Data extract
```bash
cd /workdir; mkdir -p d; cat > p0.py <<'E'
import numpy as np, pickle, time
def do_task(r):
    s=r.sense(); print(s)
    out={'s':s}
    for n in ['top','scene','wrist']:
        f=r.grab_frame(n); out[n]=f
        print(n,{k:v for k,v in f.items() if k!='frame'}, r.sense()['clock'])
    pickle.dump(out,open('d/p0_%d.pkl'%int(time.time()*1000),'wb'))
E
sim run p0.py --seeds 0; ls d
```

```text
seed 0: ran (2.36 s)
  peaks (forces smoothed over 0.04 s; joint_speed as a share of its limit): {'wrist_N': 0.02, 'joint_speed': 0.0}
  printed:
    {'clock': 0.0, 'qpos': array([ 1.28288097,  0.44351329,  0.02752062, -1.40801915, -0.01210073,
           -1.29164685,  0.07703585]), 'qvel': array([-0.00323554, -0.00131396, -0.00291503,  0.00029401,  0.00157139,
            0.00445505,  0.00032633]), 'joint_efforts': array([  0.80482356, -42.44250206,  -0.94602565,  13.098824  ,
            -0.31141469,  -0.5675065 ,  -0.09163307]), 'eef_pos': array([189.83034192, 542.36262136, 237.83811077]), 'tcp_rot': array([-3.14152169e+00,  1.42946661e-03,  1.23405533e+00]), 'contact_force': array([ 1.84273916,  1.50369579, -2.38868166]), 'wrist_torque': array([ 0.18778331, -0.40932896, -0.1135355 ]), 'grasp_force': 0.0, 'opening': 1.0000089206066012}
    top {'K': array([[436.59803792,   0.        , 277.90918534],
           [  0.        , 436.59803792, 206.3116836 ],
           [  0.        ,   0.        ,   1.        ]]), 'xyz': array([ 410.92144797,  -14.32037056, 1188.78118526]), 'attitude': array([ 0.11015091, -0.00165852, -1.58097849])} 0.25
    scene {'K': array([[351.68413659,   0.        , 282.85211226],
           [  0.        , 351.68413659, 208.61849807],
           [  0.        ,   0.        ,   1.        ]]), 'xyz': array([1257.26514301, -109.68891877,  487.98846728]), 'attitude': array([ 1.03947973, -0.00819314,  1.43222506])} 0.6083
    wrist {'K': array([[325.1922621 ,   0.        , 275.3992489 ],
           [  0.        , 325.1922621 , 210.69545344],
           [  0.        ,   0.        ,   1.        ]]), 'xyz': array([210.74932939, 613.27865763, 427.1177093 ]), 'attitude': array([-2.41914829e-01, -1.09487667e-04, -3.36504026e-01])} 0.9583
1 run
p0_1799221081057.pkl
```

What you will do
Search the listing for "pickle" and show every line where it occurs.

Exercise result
import numpy as np, pickle, time
    pickle.dump(out,open('d/p0_%d.pkl'%int(time.time()*1000),'wb'))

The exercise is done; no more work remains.